Miyo Yoshida 吉田実代

Personal information
- Nickname: Miyo Musashi
- Born: 12 April 1988 (age 38) Kagoshima, Kagoshima Prefecture, Japan
- Height: 5 ft 3+1⁄2 in (161 cm)
- Weight: Super flyweight; Bantamweight; Super-bantamweight;

Boxing career
- Reach: 63+1⁄2 in (161 cm)
- Stance: Orthodox

Boxing record
- Total fights: 24
- Wins: 19
- Win by KO: 1
- Losses: 5

= Miyo Yoshida =

Japanese boxer (born 1988)

Miyo Yoshida (吉田実代, Yoshida Miyo, born 12 April 1988) is a Japanese professional boxer. She held the IBF female bantamweight title 2023-2024 and twice the WBO female junior-bantamweight title from 2019-2020 and 2021-2022.

==Boxing career==
Yoshida made her professional debut on 28 May 2014, scoring a four-round majority decision (MD) over Ayaka Sato at the Korakuen Hall in Tokyo, Japan. Two judges scored the bout 39–37 in favour of Yoshida while the third scored it a draw at 38–38. After winning her first four fights, she suffered the first defeat of her career against Yuki Koseki on 13 March 2016, losing via unanimous decision (UD) over four rounds with scores of 38–39, 37–39 and 36–40.

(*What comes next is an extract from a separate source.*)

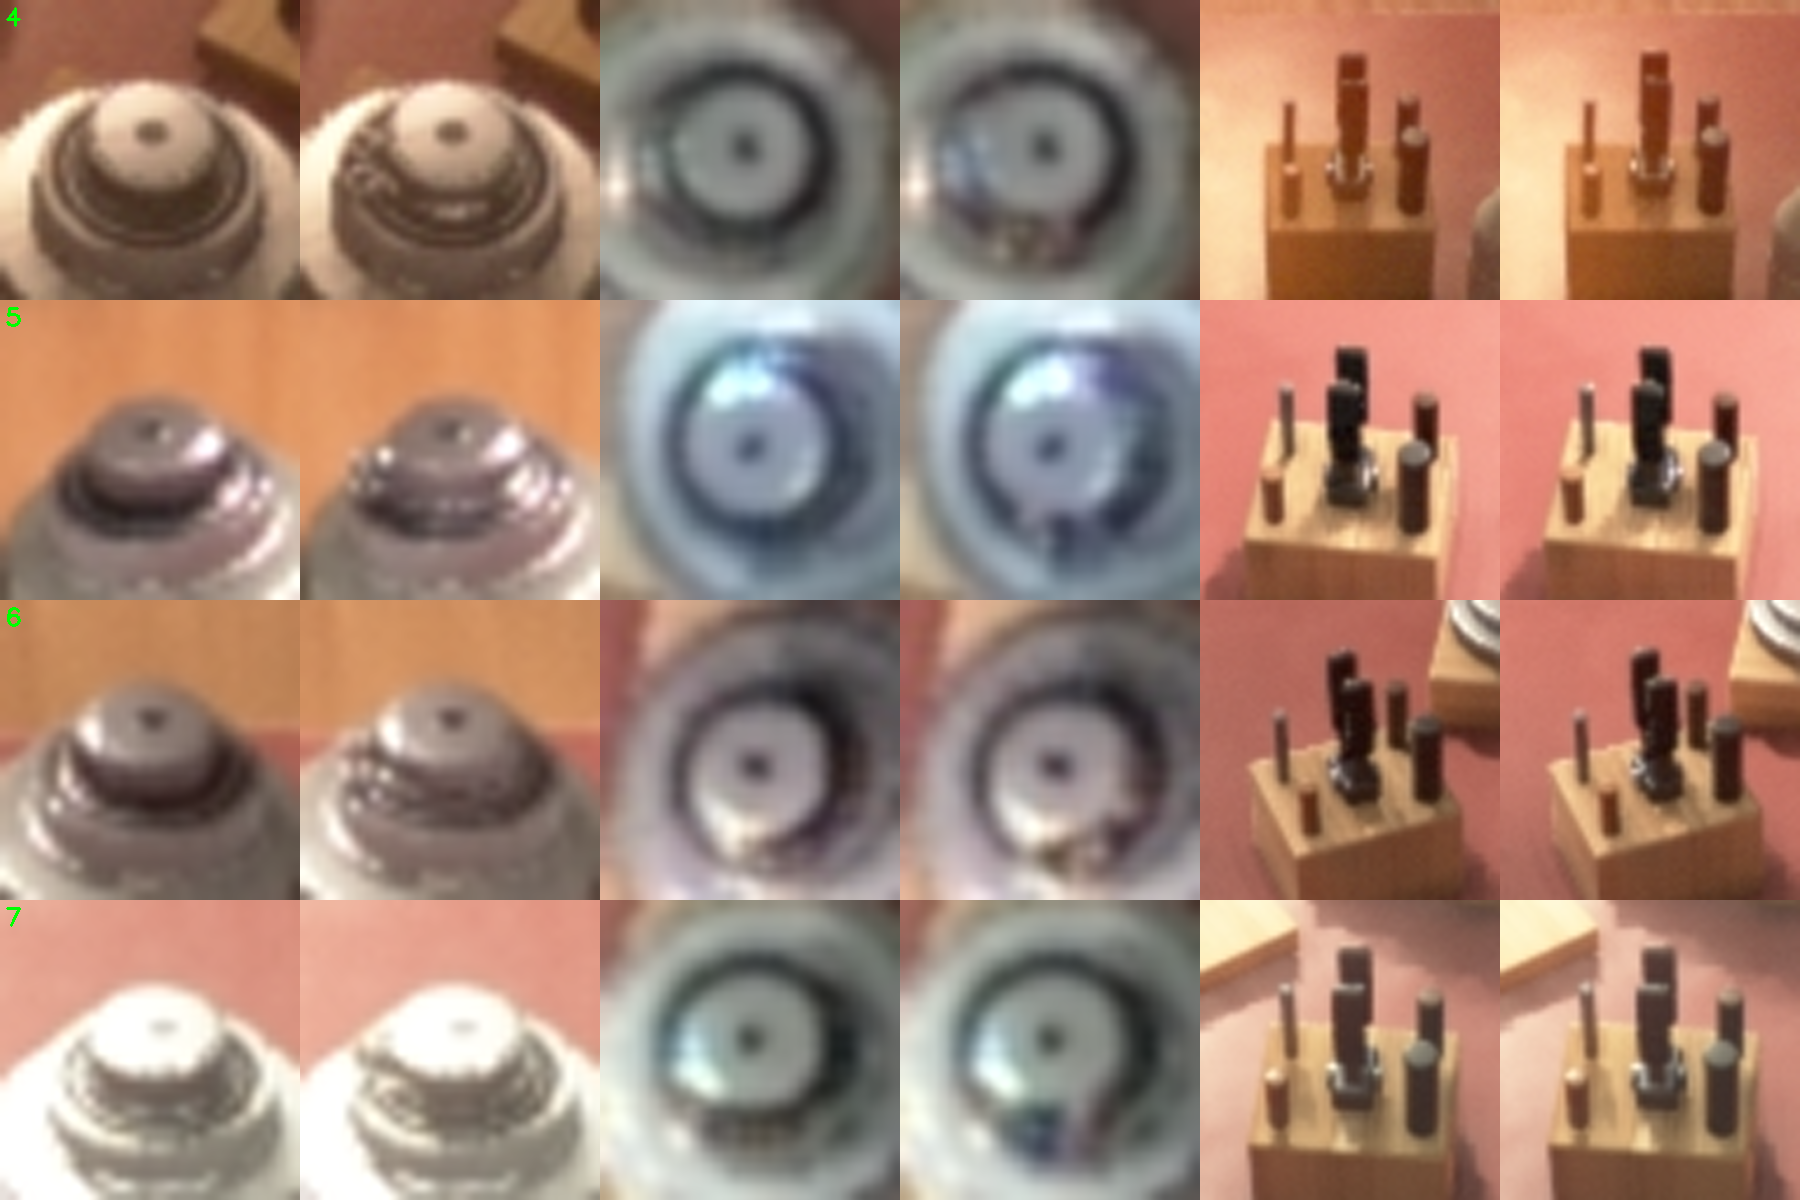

Yoshida bounced back with three victories before defeating Tomomi Takano by UD over six rounds to capture the inaugural Japanese female bantamweight title, with all three judges scoring the bout 58–57. The bout took place on 6 October 2017 at the Korakuen Hall. After successfully defending the title in March 2018 against Kai Johnson, winning via six-round UD, Yoshida defeated Gretel de Paz on 20 August 2018 at the Korakuen Hall to capture the OPBF female bantamweight title. The fight was stopped in the fifth round after Yoshida was cut from an accidental clash of heads, causing the decision to rest on the scorecards over the five rounds that had been contested. Yoshida won via technical decision (TD) with two judges scoring the bout 49–46 and the third scoring it 48–47.

Following successful defences of her OPBF and Japanese titles in September 2018 and March 2019 respectively, both by UD, Yoshida challenged for her first world title against Casey Morton on 19 June at the Makuhari Messe in Chiba, Japan. Yoshida won the bout via UD (100–90, 100–90, 99–91) to capture the vacant WBO female junior-bantamweight title.

She successfully retained the title with a unanimous decision win over Li Ping Shi at Ota City General Gymnasium in Tokyo on 31 December 2019.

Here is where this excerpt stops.